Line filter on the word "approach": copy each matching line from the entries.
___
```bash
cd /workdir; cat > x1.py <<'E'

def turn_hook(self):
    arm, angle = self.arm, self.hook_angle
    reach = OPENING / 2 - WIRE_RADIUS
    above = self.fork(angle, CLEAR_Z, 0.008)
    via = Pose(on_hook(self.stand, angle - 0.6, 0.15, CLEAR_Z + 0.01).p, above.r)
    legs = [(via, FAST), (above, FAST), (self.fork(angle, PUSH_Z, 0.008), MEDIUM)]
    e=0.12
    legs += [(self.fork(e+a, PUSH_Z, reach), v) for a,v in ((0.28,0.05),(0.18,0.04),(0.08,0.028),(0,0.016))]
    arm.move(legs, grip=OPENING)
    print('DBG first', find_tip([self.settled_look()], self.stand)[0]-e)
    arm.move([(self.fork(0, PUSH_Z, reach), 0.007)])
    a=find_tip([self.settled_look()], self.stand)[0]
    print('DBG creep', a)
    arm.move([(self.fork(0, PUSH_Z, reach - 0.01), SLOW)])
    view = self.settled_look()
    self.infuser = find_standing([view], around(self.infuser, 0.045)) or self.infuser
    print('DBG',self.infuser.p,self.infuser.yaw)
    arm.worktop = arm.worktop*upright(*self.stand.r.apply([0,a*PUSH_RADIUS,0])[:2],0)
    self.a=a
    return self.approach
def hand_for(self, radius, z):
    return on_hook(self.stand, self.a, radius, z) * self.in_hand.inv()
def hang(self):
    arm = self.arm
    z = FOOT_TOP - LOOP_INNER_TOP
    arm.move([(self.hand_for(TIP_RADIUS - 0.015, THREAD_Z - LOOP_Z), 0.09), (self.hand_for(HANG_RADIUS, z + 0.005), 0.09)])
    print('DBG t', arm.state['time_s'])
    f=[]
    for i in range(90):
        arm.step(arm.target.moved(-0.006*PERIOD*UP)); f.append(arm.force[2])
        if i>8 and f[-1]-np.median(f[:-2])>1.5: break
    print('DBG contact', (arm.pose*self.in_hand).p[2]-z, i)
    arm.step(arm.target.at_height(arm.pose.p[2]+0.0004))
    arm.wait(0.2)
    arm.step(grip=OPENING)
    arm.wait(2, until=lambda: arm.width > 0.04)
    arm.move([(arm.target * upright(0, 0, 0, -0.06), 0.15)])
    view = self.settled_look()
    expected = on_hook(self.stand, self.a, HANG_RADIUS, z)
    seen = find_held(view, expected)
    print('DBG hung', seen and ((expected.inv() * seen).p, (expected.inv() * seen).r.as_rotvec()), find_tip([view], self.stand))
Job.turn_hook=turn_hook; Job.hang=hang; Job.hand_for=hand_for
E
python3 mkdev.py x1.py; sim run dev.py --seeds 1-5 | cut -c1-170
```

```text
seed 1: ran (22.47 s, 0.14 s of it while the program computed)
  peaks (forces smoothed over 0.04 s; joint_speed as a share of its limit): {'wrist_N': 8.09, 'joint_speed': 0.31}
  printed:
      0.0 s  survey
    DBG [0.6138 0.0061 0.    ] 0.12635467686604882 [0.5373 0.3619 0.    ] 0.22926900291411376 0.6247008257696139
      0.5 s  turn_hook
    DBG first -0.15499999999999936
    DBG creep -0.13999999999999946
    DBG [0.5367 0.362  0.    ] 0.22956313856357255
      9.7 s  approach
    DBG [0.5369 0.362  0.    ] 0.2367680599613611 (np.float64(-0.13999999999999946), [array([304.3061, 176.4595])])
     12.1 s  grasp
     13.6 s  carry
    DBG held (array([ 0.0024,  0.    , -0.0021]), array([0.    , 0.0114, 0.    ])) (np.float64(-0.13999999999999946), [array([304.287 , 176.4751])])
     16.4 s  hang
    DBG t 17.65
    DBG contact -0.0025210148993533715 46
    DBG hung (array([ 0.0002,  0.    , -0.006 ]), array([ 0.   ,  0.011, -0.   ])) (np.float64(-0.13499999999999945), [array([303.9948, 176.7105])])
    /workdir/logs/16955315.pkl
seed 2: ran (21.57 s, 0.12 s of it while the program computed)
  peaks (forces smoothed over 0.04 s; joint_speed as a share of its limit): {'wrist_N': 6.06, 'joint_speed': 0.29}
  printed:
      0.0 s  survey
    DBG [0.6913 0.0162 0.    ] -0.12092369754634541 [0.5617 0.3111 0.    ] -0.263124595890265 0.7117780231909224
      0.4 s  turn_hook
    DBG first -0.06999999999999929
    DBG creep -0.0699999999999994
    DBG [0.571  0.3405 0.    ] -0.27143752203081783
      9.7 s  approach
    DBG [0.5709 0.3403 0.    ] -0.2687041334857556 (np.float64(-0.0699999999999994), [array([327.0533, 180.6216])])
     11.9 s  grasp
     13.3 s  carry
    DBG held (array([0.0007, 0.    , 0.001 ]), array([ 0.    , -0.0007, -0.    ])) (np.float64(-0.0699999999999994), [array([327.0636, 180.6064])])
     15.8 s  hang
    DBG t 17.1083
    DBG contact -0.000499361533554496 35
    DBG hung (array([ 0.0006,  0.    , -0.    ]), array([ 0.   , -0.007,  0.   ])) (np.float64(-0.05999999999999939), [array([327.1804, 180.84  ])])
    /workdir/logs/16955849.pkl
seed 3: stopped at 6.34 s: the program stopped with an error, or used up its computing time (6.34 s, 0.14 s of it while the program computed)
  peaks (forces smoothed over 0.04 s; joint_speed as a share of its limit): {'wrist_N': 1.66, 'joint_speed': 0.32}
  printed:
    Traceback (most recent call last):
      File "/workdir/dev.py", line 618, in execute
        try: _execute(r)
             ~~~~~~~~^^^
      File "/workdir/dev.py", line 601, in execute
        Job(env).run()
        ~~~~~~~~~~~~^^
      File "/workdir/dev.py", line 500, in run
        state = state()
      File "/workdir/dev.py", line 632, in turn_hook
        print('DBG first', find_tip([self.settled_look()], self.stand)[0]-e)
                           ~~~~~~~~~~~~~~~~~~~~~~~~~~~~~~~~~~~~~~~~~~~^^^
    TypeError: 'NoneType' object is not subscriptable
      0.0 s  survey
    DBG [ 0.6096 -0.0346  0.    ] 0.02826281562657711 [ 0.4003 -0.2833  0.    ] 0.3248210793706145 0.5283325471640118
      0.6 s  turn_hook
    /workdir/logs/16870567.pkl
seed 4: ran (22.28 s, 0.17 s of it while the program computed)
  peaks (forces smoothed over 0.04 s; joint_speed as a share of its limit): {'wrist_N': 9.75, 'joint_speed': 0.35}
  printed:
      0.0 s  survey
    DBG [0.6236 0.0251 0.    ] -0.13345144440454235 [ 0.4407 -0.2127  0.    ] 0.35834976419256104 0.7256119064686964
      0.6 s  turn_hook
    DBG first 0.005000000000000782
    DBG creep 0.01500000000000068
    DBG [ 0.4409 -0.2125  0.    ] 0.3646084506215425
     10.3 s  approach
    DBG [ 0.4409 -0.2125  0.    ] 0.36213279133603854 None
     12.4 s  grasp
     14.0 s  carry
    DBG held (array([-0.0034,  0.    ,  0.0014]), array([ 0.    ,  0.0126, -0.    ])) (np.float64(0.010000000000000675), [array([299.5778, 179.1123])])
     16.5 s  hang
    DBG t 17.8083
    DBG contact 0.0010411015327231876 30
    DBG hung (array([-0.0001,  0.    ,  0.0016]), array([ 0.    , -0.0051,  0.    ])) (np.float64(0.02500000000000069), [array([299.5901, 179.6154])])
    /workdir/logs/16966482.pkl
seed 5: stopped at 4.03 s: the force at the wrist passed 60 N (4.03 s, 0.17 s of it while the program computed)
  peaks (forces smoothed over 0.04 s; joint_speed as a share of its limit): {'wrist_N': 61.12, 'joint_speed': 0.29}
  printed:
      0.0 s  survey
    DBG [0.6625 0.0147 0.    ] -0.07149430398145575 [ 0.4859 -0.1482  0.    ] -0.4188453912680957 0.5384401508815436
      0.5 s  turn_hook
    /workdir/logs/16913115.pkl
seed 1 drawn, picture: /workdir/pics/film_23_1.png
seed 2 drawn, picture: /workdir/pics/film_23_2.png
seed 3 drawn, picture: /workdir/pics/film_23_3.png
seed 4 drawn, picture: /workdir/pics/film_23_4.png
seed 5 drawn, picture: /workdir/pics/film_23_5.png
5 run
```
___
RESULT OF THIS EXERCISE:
    return self.approach
      9.7 s  approach
      9.7 s  approach
     10.3 s  approach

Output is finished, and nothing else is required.